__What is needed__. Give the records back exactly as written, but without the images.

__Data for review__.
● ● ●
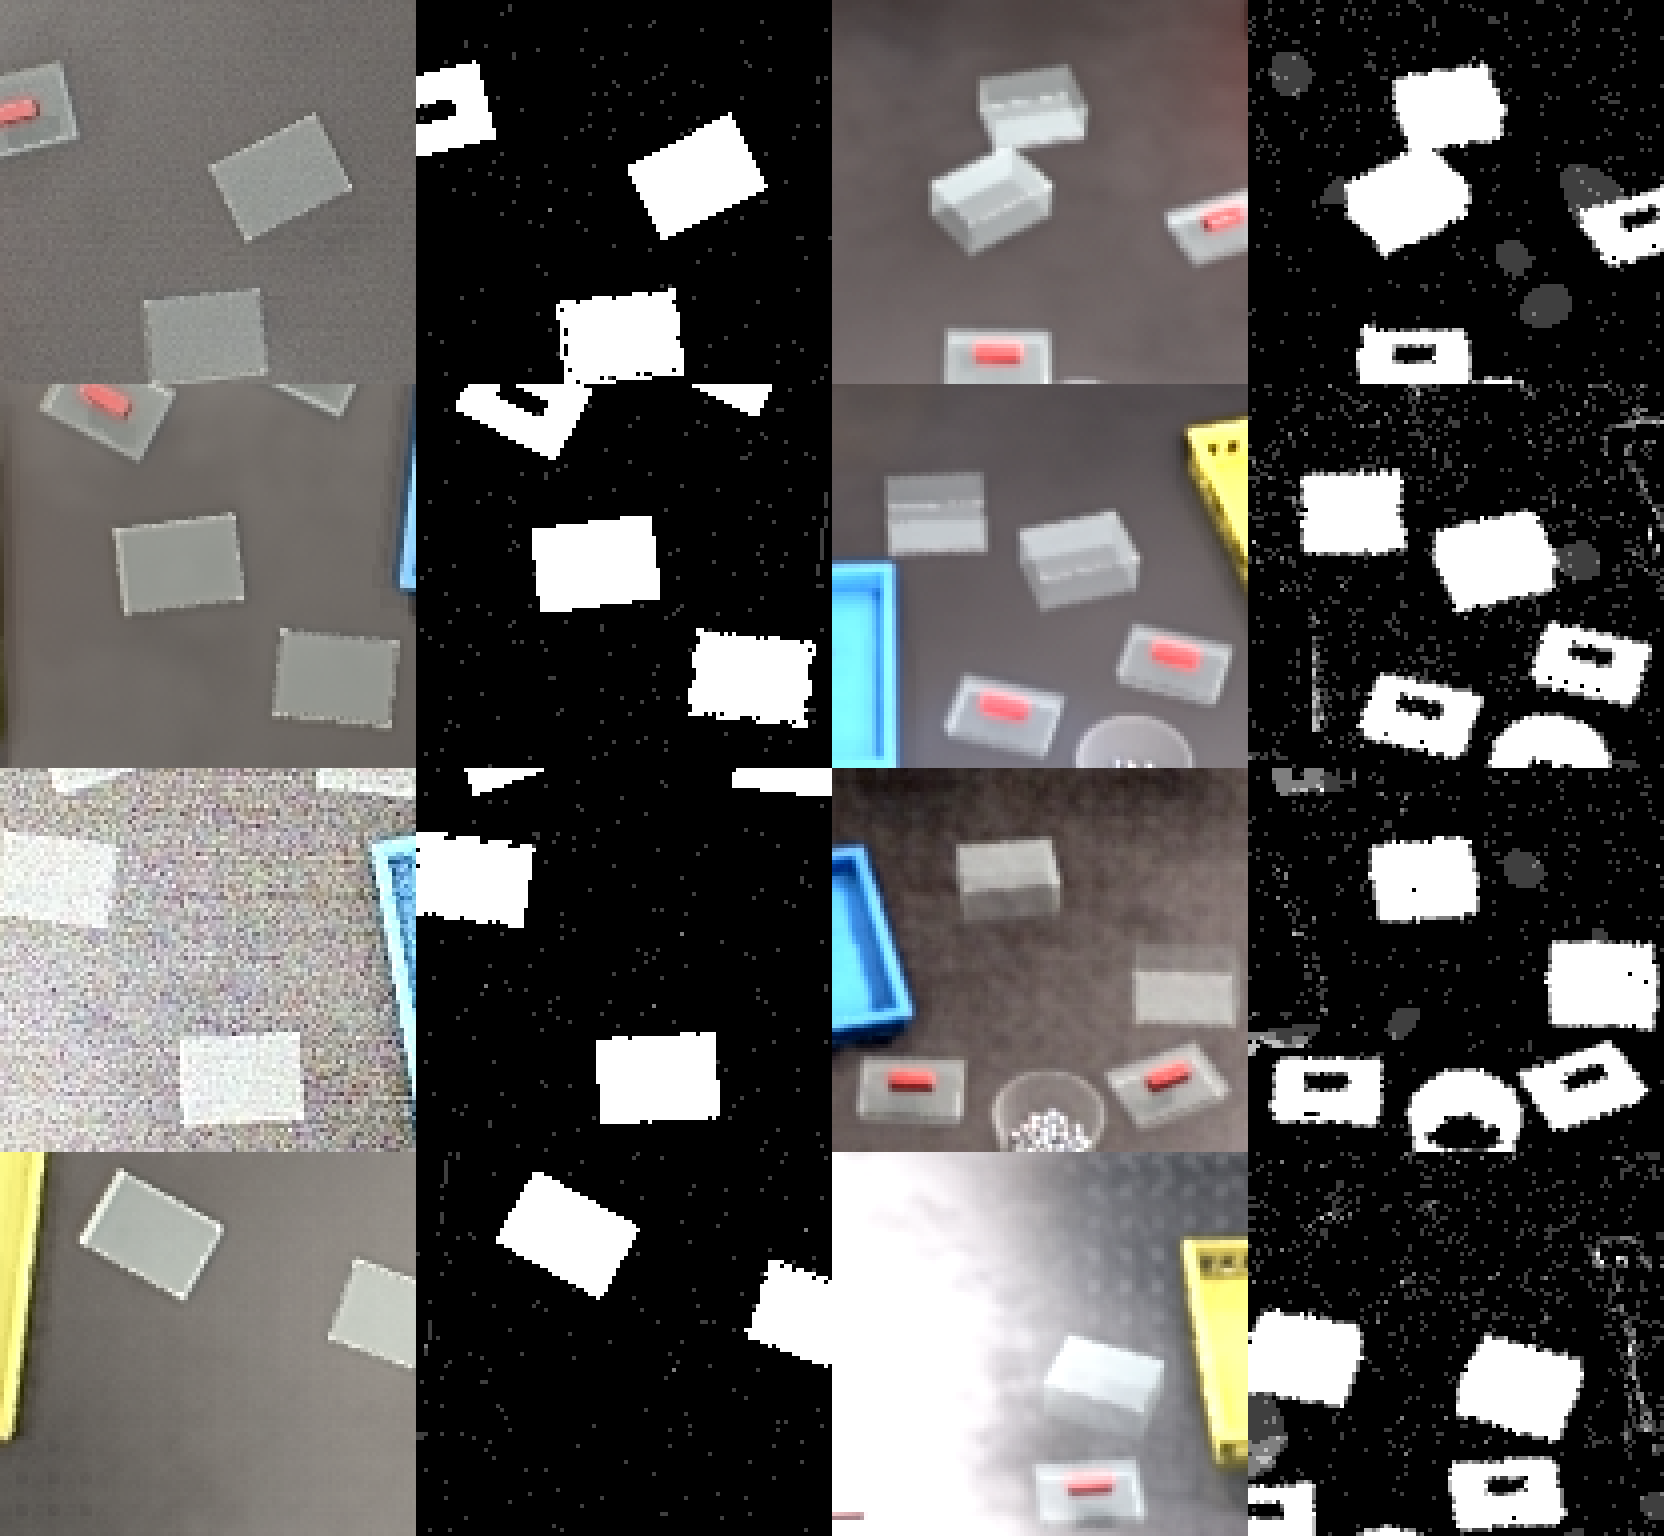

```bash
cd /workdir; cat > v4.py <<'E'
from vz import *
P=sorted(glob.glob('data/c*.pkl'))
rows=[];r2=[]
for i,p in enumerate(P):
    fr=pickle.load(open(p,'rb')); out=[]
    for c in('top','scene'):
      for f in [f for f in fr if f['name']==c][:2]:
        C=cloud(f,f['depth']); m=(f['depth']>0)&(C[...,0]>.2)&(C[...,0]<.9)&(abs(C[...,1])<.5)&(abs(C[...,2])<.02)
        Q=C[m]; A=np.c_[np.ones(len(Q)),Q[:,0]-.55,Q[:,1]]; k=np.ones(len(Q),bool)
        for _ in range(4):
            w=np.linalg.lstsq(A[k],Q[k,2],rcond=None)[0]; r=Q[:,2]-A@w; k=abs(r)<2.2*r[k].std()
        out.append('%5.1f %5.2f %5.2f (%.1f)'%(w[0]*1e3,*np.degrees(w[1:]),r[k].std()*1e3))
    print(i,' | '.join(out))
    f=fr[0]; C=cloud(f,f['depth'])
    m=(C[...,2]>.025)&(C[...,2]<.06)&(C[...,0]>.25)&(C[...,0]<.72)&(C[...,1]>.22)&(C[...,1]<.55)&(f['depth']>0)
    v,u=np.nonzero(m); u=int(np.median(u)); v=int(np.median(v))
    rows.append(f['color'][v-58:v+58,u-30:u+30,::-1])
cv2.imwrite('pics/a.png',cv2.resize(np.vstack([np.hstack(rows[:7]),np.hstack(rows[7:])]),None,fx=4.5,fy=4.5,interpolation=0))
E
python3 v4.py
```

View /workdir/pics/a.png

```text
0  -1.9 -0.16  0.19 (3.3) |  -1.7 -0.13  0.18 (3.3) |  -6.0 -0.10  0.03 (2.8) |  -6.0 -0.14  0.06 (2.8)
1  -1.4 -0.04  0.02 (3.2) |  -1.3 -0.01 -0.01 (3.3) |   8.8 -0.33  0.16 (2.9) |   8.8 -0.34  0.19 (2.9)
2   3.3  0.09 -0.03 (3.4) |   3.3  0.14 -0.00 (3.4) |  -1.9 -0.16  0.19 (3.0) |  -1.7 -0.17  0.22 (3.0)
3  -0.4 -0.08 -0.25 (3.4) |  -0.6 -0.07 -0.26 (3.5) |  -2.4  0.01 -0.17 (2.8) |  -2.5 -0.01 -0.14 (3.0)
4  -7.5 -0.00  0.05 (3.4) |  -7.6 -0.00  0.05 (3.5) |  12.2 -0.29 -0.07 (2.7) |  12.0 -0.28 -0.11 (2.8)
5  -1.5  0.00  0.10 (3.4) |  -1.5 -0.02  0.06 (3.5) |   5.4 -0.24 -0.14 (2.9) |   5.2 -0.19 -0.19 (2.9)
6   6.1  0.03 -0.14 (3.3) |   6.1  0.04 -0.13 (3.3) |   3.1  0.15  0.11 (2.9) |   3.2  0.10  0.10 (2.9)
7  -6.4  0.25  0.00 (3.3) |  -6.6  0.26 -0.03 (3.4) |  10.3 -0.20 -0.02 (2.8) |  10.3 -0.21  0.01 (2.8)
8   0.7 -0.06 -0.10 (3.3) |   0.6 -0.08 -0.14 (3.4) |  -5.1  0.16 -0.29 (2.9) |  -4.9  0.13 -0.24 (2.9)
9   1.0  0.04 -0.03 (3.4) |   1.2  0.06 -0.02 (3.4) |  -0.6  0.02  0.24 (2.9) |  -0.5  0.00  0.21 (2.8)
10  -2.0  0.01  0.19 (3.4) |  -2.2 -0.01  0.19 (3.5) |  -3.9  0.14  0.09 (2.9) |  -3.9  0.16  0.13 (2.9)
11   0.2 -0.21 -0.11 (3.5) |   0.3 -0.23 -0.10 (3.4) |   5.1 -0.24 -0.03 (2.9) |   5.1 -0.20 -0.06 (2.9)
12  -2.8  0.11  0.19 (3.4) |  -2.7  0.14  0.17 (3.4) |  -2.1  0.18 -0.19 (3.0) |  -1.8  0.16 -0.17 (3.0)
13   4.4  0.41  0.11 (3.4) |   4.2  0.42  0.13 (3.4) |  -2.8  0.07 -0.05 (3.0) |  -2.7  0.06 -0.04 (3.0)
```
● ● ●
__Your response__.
```bash
cd /workdir; cat > v4.py <<'E'
from vz import *
P=sorted(glob.glob('data/c*.pkl'))
rows=[];r2=[]
for i,p in enumerate(P):
    fr=pickle.load(open(p,'rb')); out=[]
    for c in('top','scene'):
      for f in [f for f in fr if f['name']==c][:2]:
        C=cloud(f,f['depth']); m=(f['depth']>0)&(C[...,0]>.2)&(C[...,0]<.9)&(abs(C[...,1])<.5)&(abs(C[...,2])<.02)
        Q=C[m]; A=np.c_[np.ones(len(Q)),Q[:,0]-.55,Q[:,1]]; k=np.ones(len(Q),bool)
        for _ in range(4):
            w=np.linalg.lstsq(A[k],Q[k,2],rcond=None)[0]; r=Q[:,2]-A@w; k=abs(r)<2.2*r[k].std()
        out.append('%5.1f %5.2f %5.2f (%.1f)'%(w[0]*1e3,*np.degrees(w[1:]),r[k].std()*1e3))
    print(i,' | '.join(out))
    f=fr[0]; C=cloud(f,f['depth'])
    m=(C[...,2]>.025)&(C[...,2]<.06)&(C[...,0]>.25)&(C[...,0]<.72)&(C[...,1]>.22)&(C[...,1]<.55)&(f['depth']>0)
    v,u=np.nonzero(m); u=int(np.median(u)); v=int(np.median(v))
    rows.append(f['color'][v-58:v+58,u-30:u+30,::-1])
cv2.imwrite('pics/a.png',cv2.resize(np.vstack([np.hstack(rows[:7]),np.hstack(rows[7:])]),None,fx=4.5,fy=4.5,interpolation=0))
E
python3 v4.py
```

View /workdir/pics/a.png

```text
0  -1.9 -0.16  0.19 (3.3) |  -1.7 -0.13  0.18 (3.3) |  -6.0 -0.10  0.03 (2.8) |  -6.0 -0.14  0.06 (2.8)
1  -1.4 -0.04  0.02 (3.2) |  -1.3 -0.01 -0.01 (3.3) |   8.8 -0.33  0.16 (2.9) |   8.8 -0.34  0.19 (2.9)
2   3.3  0.09 -0.03 (3.4) |   3.3  0.14 -0.00 (3.4) |  -1.9 -0.16  0.19 (3.0) |  -1.7 -0.17  0.22 (3.0)
3  -0.4 -0.08 -0.25 (3.4) |  -0.6 -0.07 -0.26 (3.5) |  -2.4  0.01 -0.17 (2.8) |  -2.5 -0.01 -0.14 (3.0)
4  -7.5 -0.00  0.05 (3.4) |  -7.6 -0.00  0.05 (3.5) |  12.2 -0.29 -0.07 (2.7) |  12.0 -0.28 -0.11 (2.8)
5  -1.5  0.00  0.10 (3.4) |  -1.5 -0.02  0.06 (3.5) |   5.4 -0.24 -0.14 (2.9) |   5.2 -0.19 -0.19 (2.9)
6   6.1  0.03 -0.14 (3.3) |   6.1  0.04 -0.13 (3.3) |   3.1  0.15  0.11 (2.9) |   3.2  0.10  0.10 (2.9)
7  -6.4  0.25  0.00 (3.3) |  -6.6  0.26 -0.03 (3.4) |  10.3 -0.20 -0.02 (2.8) |  10.3 -0.21  0.01 (2.8)
8   0.7 -0.06 -0.10 (3.3) |   0.6 -0.08 -0.14 (3.4) |  -5.1  0.16 -0.29 (2.9) |  -4.9  0.13 -0.24 (2.9)
9   1.0  0.04 -0.03 (3.4) |   1.2  0.06 -0.02 (3.4) |  -0.6  0.02  0.24 (2.9) |  -0.5  0.00  0.21 (2.8)
10  -2.0  0.01  0.19 (3.4) |  -2.2 -0.01  0.19 (3.5) |  -3.9  0.14  0.09 (2.9) |  -3.9  0.16  0.13 (2.9)
11   0.2 -0.21 -0.11 (3.5) |   0.3 -0.23 -0.10 (3.4) |   5.1 -0.24 -0.03 (2.9) |   5.1 -0.20 -0.06 (2.9)
12  -2.8  0.11  0.19 (3.4) |  -2.7  0.14  0.17 (3.4) |  -2.1  0.18 -0.19 (3.0) |  -1.8  0.16 -0.17 (3.0)
13   4.4  0.41  0.11 (3.4) |   4.2  0.42  0.13 (3.4) |  -2.8  0.07 -0.05 (3.0) |  -2.7  0.06 -0.04 (3.0)
```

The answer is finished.